This market has shrugged off basically everything thrown at it: unemployment, consumer sentiment, sovereign debt crises in Portugal, Spain, Italy, Ireland and Greece, the list goes on and on. The latest is the concern that the US and other large Western countries like Germany, France, and the UK would lose their gold plated AAA debt rating.
In the most recent Moody’s quarterly “Aaa Sovereign Monitor” report, they cite concerns about “debt affordability” and hint that it is possible for the unthinkable to happen. This of course was picked up by all major media outlets and the echo chamber went into full effect.
I’m sure that a lot of people who want to believe in the bear case will jump on this because it makes a lot of sense. But let me explain why I think this is nonsense and just another brick in the wall of worry.
First of all, why in the world would anyone listen to Moody’s? or any other rating agency? If anyone had a doubt before the credit crisis, their behavior as the courtesans of the sub-prime fiasco cemented the fact that their opinion has absolutely zero relevance to actual market reality.
Second, if you actually read what Moody’s wrote in their report you realize that the media has exaggerated to a large extent their message. First of all, the title of the report is, “AAA Governments Have the Capacity to Rise to the Challenges They Face”. Beyond that, here are some excerpts:
The ratings of all Aaa governments are currently well positioned despite their stretched finances…
The recovery that has taken hold across the global economy remains fragile in several of the large advanced economies, most of which have also implemented the most aggressively expansionary fiscal and monetary policies.
…debt affordability — i.e. the ratio of interest payments to government revenues — indicates that the ratings of all Aaa governments remain well positioned, despite the reduction in their ‘distance-to-downgrade’ and the widening of tail risk…
…the Aaa ratings of the UK and the US, whose debt affordability is currently the most stretched, continue to be supported by substantial ‘debt reversibility’…
Debt reversibility is where a government is able to heal itself, fiscally, after an economic shock.
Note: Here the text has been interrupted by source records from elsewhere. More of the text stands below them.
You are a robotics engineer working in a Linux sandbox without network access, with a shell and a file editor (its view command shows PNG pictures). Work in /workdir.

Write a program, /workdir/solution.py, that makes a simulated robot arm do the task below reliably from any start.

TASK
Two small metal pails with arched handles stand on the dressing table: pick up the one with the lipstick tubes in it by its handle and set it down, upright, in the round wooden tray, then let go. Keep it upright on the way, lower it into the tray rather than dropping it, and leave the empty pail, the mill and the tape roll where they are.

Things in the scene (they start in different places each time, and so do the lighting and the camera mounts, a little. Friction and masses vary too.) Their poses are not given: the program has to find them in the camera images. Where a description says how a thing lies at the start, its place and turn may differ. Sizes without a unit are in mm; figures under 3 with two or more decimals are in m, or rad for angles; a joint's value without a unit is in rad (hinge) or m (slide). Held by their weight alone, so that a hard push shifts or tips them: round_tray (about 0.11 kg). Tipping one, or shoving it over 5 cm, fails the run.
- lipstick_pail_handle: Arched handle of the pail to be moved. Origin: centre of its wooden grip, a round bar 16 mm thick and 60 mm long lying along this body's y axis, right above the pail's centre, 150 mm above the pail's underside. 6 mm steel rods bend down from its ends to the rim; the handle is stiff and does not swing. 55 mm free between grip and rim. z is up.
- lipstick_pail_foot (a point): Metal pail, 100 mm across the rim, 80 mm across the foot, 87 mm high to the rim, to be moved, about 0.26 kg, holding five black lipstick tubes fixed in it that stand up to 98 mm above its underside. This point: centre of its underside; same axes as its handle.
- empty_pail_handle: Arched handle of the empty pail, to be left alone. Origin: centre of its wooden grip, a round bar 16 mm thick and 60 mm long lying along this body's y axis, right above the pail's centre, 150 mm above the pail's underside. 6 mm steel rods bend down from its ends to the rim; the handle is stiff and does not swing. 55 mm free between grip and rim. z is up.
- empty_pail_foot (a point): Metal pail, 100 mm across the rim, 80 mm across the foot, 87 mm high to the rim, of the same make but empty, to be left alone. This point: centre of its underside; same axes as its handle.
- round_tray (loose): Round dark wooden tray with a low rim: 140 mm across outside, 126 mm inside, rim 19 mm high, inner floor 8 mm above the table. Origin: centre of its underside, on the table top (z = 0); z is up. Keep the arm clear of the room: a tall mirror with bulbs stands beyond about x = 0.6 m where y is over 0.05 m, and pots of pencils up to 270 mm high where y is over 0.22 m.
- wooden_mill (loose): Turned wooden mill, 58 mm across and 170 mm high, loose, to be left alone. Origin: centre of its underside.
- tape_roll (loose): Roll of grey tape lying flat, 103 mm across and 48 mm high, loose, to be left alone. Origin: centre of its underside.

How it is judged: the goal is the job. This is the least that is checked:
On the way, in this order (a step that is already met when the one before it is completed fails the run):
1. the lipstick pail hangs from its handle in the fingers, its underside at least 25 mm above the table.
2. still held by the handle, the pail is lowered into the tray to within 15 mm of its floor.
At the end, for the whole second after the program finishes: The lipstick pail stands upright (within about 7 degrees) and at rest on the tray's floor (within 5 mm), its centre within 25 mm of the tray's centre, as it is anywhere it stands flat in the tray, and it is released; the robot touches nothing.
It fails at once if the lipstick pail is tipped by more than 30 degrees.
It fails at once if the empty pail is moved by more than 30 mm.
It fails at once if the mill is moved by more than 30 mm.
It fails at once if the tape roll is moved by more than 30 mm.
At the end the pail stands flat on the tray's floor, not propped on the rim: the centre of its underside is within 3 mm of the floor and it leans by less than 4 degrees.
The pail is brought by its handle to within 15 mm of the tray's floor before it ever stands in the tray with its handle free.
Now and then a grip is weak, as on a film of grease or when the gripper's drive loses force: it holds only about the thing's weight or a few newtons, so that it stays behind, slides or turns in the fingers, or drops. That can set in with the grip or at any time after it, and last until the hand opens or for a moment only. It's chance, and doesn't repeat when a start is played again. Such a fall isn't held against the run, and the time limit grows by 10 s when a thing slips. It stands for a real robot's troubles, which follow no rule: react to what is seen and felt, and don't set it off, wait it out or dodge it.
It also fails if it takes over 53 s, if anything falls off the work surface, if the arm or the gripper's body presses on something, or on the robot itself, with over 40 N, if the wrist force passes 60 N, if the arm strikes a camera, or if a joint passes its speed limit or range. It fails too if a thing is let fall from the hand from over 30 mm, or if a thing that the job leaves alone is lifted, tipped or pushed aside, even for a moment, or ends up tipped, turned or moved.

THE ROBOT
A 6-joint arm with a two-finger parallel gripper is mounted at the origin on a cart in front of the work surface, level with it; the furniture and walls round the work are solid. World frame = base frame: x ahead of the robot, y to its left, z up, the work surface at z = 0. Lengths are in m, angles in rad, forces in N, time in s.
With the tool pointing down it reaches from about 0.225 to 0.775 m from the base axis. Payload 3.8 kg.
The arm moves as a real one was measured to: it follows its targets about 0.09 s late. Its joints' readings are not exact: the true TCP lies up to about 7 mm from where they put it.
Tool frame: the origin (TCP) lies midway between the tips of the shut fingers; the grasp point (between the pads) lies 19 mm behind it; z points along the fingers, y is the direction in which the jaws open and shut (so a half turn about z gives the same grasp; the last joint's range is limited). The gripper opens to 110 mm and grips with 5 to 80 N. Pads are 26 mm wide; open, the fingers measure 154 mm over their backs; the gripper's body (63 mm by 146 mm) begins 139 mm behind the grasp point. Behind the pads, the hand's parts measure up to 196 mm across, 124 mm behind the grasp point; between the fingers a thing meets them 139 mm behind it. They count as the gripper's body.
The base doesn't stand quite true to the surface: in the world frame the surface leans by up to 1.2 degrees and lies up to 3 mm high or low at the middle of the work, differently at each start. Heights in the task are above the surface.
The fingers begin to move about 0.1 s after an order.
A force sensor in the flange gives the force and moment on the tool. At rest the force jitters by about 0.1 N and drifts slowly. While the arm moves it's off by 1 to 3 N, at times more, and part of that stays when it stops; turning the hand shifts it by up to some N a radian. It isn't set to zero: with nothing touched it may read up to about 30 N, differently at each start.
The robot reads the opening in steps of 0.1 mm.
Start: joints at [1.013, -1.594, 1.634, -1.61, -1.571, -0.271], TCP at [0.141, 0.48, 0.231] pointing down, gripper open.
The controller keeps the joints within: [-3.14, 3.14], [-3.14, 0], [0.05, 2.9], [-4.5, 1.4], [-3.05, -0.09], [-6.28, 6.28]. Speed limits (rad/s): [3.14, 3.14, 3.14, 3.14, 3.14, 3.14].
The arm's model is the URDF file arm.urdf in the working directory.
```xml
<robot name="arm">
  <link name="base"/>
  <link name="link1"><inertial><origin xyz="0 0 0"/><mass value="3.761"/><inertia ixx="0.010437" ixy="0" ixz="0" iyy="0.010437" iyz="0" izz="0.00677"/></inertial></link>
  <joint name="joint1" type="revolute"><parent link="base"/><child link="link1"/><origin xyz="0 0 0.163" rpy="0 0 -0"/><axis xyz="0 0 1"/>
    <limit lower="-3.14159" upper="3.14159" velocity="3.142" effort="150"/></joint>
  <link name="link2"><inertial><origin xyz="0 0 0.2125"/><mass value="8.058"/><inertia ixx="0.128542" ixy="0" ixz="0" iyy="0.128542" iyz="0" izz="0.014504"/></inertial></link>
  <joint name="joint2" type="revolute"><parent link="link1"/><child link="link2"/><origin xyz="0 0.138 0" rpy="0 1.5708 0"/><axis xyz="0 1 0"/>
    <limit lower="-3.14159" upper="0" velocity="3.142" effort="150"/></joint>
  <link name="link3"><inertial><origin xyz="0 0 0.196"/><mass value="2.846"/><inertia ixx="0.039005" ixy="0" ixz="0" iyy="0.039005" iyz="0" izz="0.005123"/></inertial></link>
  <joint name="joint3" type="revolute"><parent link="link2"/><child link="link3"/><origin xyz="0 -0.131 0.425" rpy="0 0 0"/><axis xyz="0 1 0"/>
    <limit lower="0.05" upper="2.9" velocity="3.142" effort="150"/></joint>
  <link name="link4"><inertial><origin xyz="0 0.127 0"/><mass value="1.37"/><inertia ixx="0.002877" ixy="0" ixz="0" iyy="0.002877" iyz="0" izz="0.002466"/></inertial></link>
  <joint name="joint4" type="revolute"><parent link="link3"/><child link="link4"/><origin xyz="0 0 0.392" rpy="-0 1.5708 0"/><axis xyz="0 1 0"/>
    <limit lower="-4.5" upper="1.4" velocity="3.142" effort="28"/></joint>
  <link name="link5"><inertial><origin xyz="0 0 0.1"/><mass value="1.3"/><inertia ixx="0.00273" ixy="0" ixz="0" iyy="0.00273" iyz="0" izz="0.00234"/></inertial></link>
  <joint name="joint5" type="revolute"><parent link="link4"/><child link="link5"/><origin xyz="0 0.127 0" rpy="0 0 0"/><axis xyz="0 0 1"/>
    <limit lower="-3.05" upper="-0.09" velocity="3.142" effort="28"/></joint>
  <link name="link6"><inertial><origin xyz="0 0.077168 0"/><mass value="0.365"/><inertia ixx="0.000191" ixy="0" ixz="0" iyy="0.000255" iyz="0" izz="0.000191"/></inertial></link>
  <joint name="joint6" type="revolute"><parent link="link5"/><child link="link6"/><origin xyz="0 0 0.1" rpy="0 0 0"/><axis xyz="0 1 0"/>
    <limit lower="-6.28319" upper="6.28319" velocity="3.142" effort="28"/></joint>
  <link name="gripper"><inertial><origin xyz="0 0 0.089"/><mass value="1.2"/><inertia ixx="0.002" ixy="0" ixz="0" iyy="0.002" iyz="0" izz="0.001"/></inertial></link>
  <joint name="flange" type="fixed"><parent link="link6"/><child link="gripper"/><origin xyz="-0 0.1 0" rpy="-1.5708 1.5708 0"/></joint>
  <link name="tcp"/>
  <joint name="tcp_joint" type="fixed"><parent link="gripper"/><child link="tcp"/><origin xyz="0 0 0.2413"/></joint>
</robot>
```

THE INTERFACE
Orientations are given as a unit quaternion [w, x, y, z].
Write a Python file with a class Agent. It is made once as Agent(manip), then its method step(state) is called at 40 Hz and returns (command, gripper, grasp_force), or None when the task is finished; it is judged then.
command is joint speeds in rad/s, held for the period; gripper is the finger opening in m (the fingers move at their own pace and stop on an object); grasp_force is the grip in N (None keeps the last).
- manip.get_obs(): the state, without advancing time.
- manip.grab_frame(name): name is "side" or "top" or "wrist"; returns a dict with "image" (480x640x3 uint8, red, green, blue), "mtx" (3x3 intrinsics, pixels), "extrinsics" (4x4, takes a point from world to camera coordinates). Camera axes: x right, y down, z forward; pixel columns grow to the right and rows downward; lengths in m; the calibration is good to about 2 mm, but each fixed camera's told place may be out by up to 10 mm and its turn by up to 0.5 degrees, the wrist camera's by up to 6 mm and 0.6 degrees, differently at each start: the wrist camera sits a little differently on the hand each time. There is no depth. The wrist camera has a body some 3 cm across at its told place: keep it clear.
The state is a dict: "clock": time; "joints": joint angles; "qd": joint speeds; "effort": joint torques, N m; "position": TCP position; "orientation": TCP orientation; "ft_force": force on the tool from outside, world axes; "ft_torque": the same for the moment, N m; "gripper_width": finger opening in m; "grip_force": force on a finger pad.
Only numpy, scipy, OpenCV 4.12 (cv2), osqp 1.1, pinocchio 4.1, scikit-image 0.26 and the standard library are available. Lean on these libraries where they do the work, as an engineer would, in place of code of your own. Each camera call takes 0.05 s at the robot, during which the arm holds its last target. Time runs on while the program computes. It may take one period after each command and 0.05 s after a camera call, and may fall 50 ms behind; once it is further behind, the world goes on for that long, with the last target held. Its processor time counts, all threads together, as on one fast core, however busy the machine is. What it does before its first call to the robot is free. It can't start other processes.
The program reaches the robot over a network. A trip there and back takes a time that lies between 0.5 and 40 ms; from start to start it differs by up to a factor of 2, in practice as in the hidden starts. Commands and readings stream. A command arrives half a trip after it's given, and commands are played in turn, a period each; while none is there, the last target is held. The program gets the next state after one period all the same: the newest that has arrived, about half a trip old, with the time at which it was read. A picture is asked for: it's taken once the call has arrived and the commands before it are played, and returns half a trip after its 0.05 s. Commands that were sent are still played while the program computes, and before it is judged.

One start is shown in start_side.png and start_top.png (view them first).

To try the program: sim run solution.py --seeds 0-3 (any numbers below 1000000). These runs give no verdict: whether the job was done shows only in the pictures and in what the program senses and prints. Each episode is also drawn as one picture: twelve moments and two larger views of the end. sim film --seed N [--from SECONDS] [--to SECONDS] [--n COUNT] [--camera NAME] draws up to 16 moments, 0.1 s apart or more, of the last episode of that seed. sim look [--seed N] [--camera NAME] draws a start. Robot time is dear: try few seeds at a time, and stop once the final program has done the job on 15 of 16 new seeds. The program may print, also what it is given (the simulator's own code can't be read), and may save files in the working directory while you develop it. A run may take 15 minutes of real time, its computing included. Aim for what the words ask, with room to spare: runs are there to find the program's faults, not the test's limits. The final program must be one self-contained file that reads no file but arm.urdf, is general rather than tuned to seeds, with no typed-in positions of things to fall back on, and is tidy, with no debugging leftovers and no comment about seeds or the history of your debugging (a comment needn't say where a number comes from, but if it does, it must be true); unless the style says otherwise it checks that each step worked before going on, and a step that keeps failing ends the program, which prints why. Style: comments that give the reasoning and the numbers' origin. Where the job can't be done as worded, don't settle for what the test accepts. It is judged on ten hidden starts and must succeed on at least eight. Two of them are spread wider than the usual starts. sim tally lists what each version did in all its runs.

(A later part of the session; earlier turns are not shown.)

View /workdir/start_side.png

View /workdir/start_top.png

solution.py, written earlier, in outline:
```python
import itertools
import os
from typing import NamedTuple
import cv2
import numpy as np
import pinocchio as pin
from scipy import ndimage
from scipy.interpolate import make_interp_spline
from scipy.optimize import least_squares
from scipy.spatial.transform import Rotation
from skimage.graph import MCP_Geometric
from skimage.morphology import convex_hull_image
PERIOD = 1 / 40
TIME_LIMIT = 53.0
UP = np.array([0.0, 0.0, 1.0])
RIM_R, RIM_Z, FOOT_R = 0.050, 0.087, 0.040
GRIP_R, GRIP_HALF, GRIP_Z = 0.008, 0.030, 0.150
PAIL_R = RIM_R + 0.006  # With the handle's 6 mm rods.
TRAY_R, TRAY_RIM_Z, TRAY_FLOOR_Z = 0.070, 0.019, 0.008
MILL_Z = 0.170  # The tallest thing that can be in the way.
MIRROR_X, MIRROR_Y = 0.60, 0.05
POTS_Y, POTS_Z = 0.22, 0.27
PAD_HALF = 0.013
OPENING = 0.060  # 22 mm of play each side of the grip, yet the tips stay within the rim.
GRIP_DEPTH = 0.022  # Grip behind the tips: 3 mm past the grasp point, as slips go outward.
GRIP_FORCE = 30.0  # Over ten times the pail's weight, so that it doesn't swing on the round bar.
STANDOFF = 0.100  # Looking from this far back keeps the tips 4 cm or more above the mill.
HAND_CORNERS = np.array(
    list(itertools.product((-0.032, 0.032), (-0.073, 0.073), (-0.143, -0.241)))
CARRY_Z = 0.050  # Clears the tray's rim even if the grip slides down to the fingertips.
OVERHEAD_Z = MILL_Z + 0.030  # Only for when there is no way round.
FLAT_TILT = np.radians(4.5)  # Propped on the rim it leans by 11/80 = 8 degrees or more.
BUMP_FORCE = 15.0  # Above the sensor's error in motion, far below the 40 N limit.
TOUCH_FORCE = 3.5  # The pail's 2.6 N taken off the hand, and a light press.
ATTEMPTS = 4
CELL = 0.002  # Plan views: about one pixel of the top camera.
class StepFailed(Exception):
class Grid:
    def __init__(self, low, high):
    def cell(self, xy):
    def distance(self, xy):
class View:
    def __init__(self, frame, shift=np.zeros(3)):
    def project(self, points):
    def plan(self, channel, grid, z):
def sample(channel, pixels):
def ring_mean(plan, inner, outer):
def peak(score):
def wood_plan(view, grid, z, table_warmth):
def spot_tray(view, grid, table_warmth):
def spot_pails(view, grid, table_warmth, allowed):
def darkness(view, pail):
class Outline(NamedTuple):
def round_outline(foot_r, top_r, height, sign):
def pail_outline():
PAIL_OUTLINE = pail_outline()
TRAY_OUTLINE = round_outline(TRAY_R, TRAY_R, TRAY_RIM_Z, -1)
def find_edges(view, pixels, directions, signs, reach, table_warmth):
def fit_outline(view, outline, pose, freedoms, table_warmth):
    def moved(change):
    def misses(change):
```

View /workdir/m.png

So basically there is nothing new here. Moody’s is saying that things got really bad, now they are a little better but we have to be careful going forward because things are really uncertain at this point. But let’s say that the exaggeration of this message is true and the US will lose its vaunted AAA rating. What will that mean exactly?
The assumption obviously is that international lenders would require a higher interest rate to lend to the US because of this alleged downgrade. But is that true?
To find out, listen to David Rosenberg. He continues to be a growling bear, and once again finds himself mostly alone, just like back in 2007. But he does not succumb to this alluring argument and instead marshals facts instead of opinion and emotion:
Canada was pushed out of AAA on October 14, 1992 and did not regain that status until July 29, 2002 — and over that time frame, the yield on the benchmark 10-year Government of Canada bond tumbled from 7.84% to 5.29% (that 255bps decline compared with a 189bps decline in comparable U.S. yields over that time frame).
Japan lost its AAA rating in February 2001 and over the next three years, the 10-year JGB yield still ended up declining almost 100bps to the lows two years later and the yield is still lower today than it was at the time of the downgrade.
Screaming headlines that warn of the US losing its status symbol of the highest debt rating may grab attention but just like the interest rate myth, I think we can safely consider this a non-issue. But as long as people view it as a concern, it will just be yet another brick in the wall of worry that the bull will climb - to the astonishment of almost everyone watching.